18 сентября 1959 года. < > БОЛЬНИЦА < > 2 недели в больнице, операция прошла хорошо, сегодня разрешили первый раз встать и походить по палате. Кружится голова. Сидеть, говорят, разрешат еще не скоро. (Гостей буду принимать лежа). После операции страшно хотелось, чтобы кто-нибудь сидел и гладил руки и просто говорил – чтобы слышать голос. В больнице свой мир. Свой круг интересов у больных, они живут чуть отрешенно от того, что делается за окном. < > Трудно бывает первые дни после операции. И я читаю великопостную молитву и стихи Пушкина. < > Будут ли посадки около Пушкина? Хорошо бы посадить. Я бы за памятником весь огород засадила – (пишу лежа). < > Е. Белашова.
Обращалась она к этой проблеме и позже.
14 октября 1966 года. < > Говорят. У Пушкина все плохо растет. А почему бы горсовету Пушкинские Горы не выкопать ямы да заложить их на дне глиной, да привезти хорошей земли и посадить хорошие сосны да ясени. Поди все в пустую землю садят?
(Надо было Пушкина поставить на другом месте в самом Михайловском.) < >
В некоторых письмах поражает способность скульптора схватывать с ходу, сразу сущность вещей и событий. В этом плане большой интерес представляет ее высказывание по поводу прочтения книги И. Новикова «Пушкин в Михайловском».
18 июня 1961 года. < > От корочки до корочки прочитала «Пушкин в Михайловском» И. Новикова. Факты, наверное, все верные – но природы Пушкина он не отгадал – да, наверное и не мог отгадать – он сам – И. Новиков (я его видела три раза), был слишком домашний человек. И несмотря на всю – доброжелательность к Пушкину – он у него – Пушкин – очень уж провинциальный. < >
К зиме 1962 года у Белашовой очень сильно ухудшается зрение.
12 января 1962 года. < > Я получила оба Ваши письма. Одно в больнице, другое дома. Поправляйтесь ради Христа скорее. Жизнь такая вероломная.

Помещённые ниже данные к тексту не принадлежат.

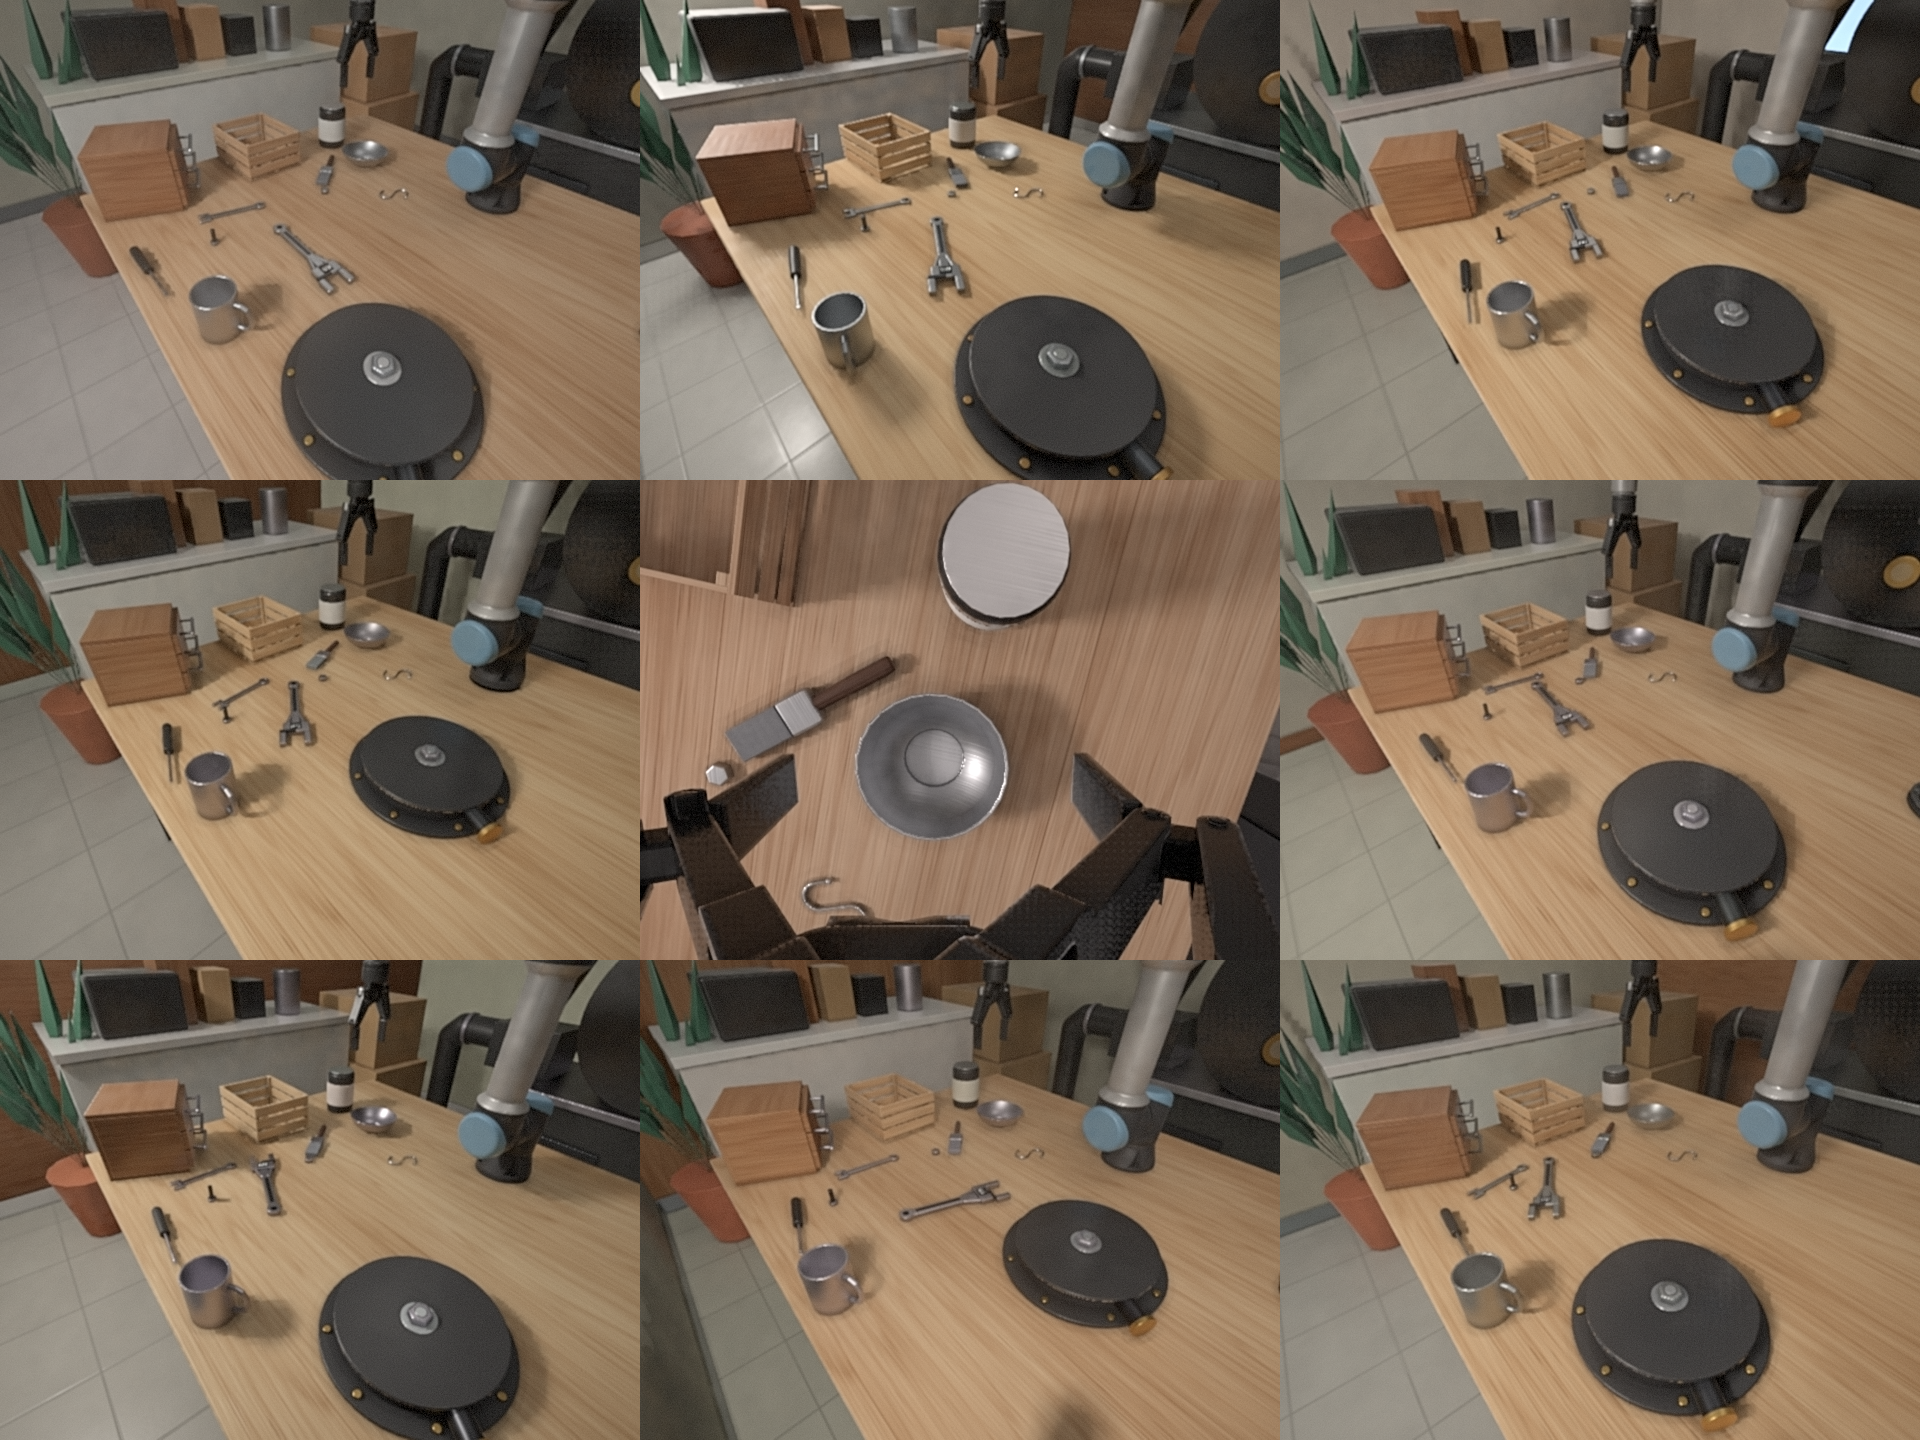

А я с 22 декабря проснулась утром и стала плохо видеть. Я все рассматривала свою соседку, у нее не лицо, а розовое пятнышко, и все! Вчера до этого не читала и не видела (к очкам трудно будет привыкать), получила очки и пишу Вам. Говорят, осложнение от сахарного диабета и что хорошо, что так, могло быт хуже. Сначала я ждала, что пройдет, думала, может давление. Сейчас давление хорошее – 125 на 70, а вижу, как в музее импрессионистов. Вчера была в очках в мастерской – трудно мне будет привыкать. Когда я пришла домой из больницы и поглядела на себя в зеркало и не увидела себя – увидела нечто без глаз и рта и общее очертание. Я, знаете, покачнулась – каюсь – теперь спокойнее. Белашова держит себя в строгости. < > Говорят, что некоторые от рождения видят хуже. < >
12 ноября 1970 года. (Москва, больница, 7 часов вечера)
< > Мне, конечно, нельзя гневить небо – я всегда из этих неожиданностей пока выходила с честью. < >
В конце остается лишь добавить, что к своему адресату Белашова обычно обращалась так: «ангел мой, Семен Степанович», «дорогой мой лиходей Семен Степанович», «Идол из Михайловского», «Мой дорогой лесовик», «родной мой изверг», «Лесному Духу», «Дорогому сударю». А письма она имела обыкновение подписывать так: «Ваша преданная Марфа», «Вам преданная Марфа», «Всегда во мне Марфа кланяется своему идолу», «Шлет привет его барыня божественная Екатерина».
С.М. ГАВРИЛОВА
(Из Статьи «Скульптор Е.Ф. Белашова: письма к С.С. Гейченко». Опубликовано по: «Михайловская пушкиниана. Сборник статей научных сотрудников музея-заповедника А.С. Пушкина «Михайловское». Выпуск 36, 2005)
[1] Гейченко С.С. Памятник великому поэту в Пушкинских Горах – Пушкинские Горы, 1991. – С. 5.
[2] Имеется в виду стадион «Динамо» (прим. сайта ОМС).
[3] Вплоть до 1965 года Екатерина Белашова преподавала в Строгановском училище (прим. сайта ОМС).
[4] Илья Фейнберг (1905-1979) – советский литературовед, пушкинист (прим. сайта ОМС).
[5] Осип Мартынович Бескин (1892-1969) – советский театральный и художественный критик (прим. сайта ОМС).
[6] Имеется в виду архитектор Лев Холмянский (прим. сайта ОМС).